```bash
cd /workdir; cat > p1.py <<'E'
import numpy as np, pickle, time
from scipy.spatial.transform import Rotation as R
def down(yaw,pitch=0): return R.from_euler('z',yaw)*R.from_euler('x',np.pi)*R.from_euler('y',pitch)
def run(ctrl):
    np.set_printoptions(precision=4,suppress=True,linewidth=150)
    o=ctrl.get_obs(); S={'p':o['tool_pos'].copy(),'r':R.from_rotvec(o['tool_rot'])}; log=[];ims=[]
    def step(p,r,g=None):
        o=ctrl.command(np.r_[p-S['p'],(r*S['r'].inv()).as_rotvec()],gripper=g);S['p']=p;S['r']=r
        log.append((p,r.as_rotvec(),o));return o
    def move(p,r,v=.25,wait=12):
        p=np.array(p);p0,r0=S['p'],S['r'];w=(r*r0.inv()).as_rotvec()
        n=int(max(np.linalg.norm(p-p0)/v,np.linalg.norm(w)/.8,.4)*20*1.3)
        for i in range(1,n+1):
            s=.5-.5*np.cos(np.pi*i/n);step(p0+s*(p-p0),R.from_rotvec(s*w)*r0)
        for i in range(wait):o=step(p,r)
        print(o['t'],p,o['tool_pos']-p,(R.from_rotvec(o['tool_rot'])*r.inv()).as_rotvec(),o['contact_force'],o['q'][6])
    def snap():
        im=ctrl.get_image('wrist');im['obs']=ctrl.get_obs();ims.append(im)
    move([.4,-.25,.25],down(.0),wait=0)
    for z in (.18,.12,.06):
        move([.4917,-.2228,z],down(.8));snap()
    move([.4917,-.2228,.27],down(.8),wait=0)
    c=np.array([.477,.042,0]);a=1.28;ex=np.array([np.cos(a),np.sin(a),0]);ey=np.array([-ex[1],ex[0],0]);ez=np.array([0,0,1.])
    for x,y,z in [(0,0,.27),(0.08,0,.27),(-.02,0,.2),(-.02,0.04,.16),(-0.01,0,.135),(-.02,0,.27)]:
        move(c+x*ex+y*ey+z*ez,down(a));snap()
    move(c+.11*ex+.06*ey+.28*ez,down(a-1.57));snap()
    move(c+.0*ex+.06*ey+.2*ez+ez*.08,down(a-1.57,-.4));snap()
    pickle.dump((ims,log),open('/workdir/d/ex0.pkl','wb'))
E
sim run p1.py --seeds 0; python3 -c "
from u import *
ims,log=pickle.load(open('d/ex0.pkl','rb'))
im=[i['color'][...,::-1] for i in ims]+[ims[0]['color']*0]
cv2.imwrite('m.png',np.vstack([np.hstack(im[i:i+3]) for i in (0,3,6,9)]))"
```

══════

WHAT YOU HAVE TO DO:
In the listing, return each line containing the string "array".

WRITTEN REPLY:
        p=np.array(p);p0,r0=S['p'],S['r'];w=(r*r0.inv()).as_rotvec()
    c=np.array([.477,.042,0]);a=1.28;ex=np.array([np.cos(a),np.sin(a),0]);ey=np.array([-ex[1],ex[0],0]);ez=np.array([0,0,1.])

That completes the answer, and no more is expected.